The selection of independent variables was also discussed. Differences in health care expenditure can reflect over- or under-use due to supplier-induced demand or inequities in access to care. Therefore, variables must be chosen based on their predictive power but also on the fairness of their expected impact. The ATIH has carried out tests showing that deprivation may lead to an under-use of health care services, subsequently leading to an underestimation of health spending for certain individuals. In those cases, variables have been excluded from the model to keep those that were closer to the true patient health status. On the other hand, the cost of caring for poorer individuals could be higher, and extra costs have to be accounted for in the model. More generally, endogeneity issues have had to be tackled.

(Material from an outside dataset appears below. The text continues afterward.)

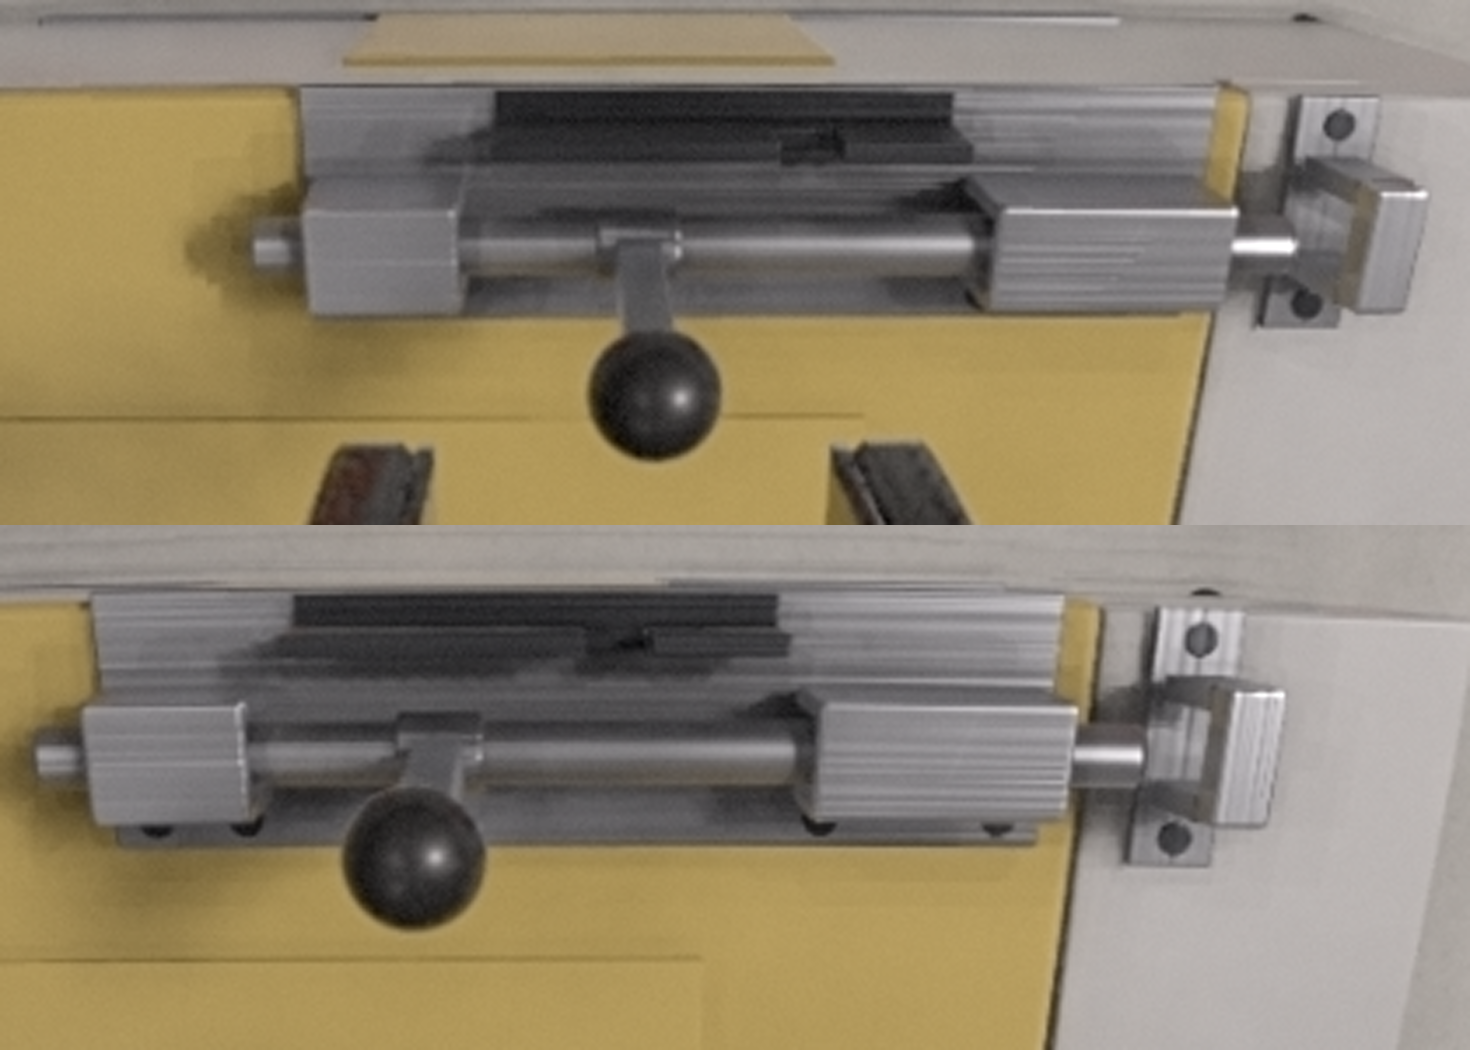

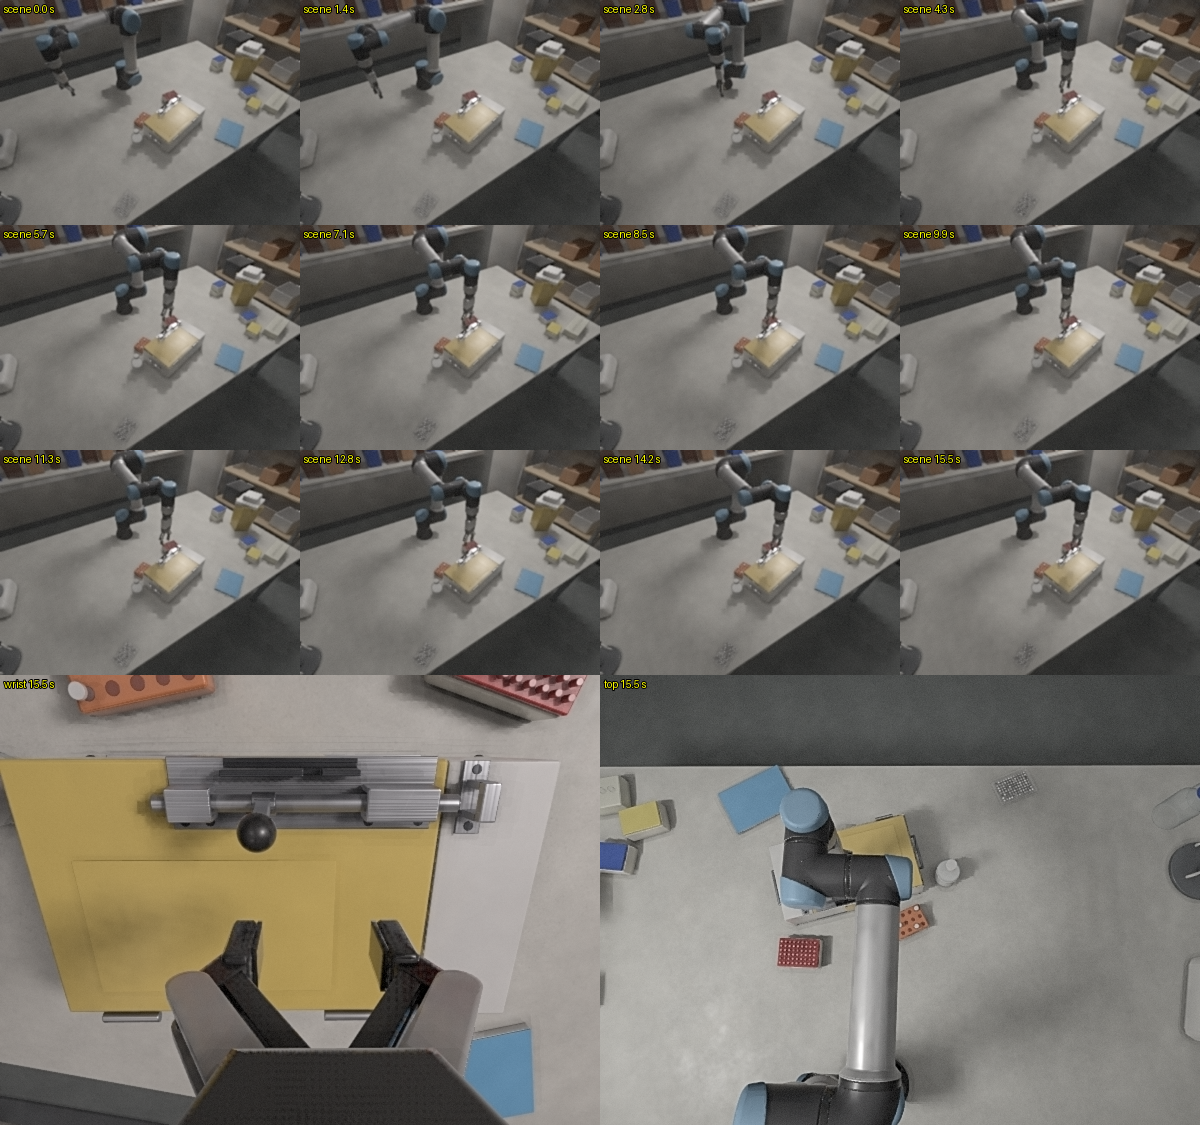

Almost all presentations addressed the issue of data completeness. Prediction models use administrative data from the CNAM that only include individuals with a positive medical care consumption for a given year. This is one of the main difficulties faced by researchers when predicting health care expenditure for the general population. Another difficulty is the fact that data capture health care refunding instead of health care status. To address this second issue, the CNAM has created a “map of diseases” that helps identify diseases based on information on health care consumptions. Almost all presenters indicated having used this tool.
One of the special features of the 2018 French experiments on risk-adjusted payments is the desire to co-construct the payment model with health care professionals. Meetings are periodically organized with the Ministry of health, the CNAM, and the experiment leaders to discuss the design of the payment model. While this increases adherence of professionals to the program, it may also lead to strategic behaviors from their part. The rationale given for the co-construction of the model is that professionals have intrinsic motivations to improve care quality which will translate in the choice of the best model for care improvement. Gaming issues have been raised during the workshops, especially for hip and knee replacement pathways, because an explicit threshold is defined above which patients will need to use rehabilitation care, influencing surgeons’ practice.
These are the main subjects addressed during the 2020 Hospinnomics technical workshop and further updates are currently made in order to produce a synthesis on risk adjustment in France. Indeed, many features of the French healthcare system make this experience atypical and a publication would be of interest to other countries.
A final session is organized on 14 January 2021 (5pm-7pm). For this session, Randall Ellis (Boston University) will react to the work currently developed in France and give a presentation on Advanced Risk Adjusters and Predictive Formulas for Diagnosis-Based Risk Adjustment.